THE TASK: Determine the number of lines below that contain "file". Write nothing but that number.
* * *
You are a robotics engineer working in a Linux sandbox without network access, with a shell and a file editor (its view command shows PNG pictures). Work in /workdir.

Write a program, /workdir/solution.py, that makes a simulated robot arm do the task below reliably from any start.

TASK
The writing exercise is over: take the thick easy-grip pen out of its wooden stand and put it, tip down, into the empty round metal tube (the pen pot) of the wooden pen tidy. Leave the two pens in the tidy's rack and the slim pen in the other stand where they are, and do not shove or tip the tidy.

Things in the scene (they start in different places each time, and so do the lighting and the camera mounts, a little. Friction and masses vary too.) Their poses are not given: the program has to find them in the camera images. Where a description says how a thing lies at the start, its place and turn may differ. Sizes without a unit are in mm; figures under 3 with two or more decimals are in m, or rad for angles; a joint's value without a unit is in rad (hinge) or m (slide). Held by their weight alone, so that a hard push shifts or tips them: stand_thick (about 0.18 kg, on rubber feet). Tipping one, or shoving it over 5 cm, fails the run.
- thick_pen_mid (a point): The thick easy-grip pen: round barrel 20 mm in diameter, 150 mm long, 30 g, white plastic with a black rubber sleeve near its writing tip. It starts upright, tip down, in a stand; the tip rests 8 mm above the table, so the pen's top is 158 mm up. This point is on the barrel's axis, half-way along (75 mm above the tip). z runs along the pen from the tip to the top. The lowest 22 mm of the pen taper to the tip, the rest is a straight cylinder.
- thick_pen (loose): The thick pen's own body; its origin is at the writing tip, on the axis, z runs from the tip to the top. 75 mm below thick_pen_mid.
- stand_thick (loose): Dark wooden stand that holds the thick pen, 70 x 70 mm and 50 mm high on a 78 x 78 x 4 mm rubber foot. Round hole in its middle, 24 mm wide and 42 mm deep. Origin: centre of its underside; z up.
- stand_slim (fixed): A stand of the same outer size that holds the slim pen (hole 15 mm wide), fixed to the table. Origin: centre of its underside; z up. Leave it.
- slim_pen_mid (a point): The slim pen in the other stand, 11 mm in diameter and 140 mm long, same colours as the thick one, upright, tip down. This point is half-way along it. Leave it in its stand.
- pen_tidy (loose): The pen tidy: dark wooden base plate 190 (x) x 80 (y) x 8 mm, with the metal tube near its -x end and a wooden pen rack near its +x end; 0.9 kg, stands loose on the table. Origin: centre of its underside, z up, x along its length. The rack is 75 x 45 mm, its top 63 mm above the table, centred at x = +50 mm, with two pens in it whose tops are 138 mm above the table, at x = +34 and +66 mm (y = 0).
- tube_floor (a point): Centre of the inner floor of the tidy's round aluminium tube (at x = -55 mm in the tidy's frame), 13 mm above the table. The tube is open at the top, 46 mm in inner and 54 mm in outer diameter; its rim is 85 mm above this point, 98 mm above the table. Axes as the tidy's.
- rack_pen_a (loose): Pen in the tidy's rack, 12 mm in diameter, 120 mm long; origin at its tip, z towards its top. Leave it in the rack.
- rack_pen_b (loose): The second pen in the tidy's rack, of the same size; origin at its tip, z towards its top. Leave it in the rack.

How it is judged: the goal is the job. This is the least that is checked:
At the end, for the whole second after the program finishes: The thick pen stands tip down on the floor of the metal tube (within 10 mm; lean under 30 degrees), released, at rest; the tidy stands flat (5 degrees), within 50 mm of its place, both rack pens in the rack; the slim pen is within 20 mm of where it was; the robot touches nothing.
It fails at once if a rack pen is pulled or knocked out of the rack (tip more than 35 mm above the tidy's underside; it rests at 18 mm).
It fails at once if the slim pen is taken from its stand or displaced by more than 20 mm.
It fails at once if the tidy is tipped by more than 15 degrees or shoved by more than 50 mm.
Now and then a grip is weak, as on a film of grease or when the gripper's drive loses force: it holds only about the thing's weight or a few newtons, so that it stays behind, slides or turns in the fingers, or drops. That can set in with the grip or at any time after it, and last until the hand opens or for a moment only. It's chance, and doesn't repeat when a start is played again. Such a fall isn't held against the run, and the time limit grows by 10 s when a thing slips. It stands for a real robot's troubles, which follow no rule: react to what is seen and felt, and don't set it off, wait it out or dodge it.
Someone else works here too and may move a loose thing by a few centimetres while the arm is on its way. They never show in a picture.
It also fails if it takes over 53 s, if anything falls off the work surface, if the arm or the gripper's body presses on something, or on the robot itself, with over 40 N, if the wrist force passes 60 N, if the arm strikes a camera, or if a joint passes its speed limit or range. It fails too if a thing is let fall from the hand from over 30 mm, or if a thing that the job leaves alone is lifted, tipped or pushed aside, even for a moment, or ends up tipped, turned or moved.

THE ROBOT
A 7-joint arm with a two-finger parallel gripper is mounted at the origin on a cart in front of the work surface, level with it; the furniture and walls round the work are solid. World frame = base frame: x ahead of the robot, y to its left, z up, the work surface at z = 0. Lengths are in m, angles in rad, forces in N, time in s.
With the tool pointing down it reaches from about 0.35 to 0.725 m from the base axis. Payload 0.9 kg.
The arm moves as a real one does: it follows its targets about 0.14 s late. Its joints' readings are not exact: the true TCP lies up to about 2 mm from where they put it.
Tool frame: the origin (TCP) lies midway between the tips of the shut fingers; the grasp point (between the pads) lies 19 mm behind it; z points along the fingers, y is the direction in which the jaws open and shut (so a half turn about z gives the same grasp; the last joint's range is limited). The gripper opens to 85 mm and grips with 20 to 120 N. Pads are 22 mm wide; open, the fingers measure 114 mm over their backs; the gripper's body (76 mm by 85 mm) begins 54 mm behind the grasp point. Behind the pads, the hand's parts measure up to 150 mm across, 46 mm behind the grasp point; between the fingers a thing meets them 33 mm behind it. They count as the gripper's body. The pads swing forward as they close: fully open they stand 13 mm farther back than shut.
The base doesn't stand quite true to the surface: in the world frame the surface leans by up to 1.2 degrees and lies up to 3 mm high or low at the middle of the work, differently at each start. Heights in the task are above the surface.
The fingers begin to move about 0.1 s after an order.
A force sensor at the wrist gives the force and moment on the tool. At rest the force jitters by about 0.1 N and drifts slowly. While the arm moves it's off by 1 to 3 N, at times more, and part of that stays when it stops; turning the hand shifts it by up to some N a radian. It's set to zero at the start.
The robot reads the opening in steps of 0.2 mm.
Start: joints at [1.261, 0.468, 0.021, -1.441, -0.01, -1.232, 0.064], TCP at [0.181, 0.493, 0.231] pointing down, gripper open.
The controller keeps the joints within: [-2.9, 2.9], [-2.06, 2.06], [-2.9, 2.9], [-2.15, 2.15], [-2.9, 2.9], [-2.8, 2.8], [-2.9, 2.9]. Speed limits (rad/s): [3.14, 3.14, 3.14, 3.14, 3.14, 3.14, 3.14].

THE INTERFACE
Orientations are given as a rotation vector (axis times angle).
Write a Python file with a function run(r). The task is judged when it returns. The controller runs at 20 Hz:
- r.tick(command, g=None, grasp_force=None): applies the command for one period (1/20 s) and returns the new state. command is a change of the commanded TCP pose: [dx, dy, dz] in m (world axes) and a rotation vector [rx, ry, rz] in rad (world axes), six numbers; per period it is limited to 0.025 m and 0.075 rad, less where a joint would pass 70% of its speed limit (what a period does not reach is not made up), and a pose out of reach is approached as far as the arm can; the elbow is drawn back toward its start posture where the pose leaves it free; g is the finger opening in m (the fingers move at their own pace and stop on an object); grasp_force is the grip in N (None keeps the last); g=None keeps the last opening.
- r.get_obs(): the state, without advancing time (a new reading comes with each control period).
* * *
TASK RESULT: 2